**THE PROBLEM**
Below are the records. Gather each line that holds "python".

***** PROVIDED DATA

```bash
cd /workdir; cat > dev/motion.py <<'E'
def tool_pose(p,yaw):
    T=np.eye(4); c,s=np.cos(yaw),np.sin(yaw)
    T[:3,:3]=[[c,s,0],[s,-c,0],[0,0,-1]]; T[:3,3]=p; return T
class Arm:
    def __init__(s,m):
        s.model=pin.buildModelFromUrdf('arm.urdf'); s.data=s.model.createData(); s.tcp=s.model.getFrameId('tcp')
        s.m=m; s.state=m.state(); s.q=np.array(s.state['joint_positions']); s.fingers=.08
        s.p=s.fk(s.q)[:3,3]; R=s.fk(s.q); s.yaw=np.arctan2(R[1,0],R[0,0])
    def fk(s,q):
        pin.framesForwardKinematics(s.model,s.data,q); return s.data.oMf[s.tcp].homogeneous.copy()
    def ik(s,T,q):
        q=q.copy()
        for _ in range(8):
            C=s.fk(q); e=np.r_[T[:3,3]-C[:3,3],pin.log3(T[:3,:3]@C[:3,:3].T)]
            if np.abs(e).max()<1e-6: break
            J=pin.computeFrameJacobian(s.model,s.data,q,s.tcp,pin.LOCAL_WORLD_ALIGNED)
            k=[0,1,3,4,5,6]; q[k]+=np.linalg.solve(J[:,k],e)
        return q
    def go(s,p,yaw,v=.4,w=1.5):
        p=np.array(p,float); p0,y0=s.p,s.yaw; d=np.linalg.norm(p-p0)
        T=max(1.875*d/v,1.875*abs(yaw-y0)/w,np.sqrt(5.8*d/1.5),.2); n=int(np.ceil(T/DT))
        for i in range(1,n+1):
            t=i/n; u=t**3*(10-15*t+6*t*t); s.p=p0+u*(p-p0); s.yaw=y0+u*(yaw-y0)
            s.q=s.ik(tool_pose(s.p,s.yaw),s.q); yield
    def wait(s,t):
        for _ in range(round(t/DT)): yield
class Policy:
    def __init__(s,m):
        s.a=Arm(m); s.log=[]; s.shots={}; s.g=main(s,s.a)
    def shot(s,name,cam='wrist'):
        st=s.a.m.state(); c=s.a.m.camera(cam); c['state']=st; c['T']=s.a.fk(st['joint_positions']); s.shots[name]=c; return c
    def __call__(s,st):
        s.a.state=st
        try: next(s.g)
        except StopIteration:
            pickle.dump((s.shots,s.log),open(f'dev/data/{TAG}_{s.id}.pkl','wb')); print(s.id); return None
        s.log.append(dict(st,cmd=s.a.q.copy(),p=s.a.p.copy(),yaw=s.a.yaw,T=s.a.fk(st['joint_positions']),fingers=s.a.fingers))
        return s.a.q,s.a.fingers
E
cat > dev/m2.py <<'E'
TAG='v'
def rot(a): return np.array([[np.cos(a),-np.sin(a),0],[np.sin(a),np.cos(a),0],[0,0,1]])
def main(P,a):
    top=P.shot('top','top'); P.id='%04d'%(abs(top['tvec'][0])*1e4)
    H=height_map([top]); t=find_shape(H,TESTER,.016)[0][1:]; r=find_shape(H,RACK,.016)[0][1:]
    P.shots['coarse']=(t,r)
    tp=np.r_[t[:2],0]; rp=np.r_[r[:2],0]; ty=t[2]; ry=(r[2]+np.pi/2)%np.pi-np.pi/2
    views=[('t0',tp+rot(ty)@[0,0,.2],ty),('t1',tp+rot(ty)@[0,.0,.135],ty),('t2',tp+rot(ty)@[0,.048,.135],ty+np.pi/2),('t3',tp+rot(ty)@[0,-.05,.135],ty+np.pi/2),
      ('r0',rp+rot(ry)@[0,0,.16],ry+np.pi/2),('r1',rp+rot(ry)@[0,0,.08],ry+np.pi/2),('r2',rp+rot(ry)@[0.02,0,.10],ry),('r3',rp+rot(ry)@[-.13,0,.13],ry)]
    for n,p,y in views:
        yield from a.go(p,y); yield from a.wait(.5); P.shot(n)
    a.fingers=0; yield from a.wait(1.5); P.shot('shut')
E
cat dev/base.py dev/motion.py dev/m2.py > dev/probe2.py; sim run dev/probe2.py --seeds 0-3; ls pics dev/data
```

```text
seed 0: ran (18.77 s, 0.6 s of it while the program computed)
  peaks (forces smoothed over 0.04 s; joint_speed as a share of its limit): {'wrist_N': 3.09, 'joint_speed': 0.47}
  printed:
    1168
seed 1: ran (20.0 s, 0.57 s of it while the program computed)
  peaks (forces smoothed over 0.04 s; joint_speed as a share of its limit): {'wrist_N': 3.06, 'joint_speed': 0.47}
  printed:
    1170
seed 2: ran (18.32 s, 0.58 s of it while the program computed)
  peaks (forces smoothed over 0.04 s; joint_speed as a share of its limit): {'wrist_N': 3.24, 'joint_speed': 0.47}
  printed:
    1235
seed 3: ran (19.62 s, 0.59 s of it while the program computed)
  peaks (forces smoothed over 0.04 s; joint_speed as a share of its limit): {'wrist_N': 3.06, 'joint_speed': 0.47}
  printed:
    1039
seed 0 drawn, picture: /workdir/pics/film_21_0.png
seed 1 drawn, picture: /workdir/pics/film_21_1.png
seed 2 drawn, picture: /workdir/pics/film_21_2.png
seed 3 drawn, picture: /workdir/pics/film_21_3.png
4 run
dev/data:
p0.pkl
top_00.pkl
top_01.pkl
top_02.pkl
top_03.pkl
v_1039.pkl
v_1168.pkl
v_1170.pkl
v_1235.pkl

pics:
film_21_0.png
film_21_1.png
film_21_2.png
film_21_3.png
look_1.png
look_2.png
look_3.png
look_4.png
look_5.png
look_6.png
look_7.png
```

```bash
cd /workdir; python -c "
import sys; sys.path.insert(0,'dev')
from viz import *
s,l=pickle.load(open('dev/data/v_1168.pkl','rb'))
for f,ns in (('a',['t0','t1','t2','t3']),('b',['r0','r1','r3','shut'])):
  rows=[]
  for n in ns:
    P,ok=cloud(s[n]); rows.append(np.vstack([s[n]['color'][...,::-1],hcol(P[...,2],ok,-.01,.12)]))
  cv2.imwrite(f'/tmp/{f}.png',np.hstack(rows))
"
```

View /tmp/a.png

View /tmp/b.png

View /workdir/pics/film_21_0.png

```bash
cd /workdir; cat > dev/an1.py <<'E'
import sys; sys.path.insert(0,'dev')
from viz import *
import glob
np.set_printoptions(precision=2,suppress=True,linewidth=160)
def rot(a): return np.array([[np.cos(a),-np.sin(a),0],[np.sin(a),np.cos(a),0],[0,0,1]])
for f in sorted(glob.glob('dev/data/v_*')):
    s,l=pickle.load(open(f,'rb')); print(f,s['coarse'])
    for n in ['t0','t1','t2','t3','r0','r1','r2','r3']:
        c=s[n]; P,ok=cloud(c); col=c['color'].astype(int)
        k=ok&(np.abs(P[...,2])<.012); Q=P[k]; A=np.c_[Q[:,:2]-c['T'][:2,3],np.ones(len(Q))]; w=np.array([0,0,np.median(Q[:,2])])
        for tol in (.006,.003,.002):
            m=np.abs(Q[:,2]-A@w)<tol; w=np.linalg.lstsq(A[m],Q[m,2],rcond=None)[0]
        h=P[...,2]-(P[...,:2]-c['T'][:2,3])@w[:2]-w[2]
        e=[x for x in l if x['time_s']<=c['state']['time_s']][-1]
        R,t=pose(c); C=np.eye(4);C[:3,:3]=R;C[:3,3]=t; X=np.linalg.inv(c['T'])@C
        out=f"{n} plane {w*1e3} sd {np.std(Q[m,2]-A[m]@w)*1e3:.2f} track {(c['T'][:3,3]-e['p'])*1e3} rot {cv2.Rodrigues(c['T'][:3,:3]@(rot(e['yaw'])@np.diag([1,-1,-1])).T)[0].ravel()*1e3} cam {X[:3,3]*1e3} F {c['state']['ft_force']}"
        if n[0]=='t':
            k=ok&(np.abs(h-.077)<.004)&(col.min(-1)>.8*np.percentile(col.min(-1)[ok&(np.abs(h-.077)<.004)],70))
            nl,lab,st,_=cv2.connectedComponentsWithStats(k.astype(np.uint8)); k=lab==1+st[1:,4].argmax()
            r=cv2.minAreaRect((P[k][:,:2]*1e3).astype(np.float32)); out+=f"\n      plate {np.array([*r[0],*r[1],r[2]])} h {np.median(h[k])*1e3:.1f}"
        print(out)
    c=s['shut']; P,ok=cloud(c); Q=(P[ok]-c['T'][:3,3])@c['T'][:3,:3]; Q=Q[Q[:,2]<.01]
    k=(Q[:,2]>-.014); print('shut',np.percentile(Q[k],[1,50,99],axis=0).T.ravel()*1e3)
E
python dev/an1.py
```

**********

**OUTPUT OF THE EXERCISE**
cd /workdir; python -c "
python dev/an1.py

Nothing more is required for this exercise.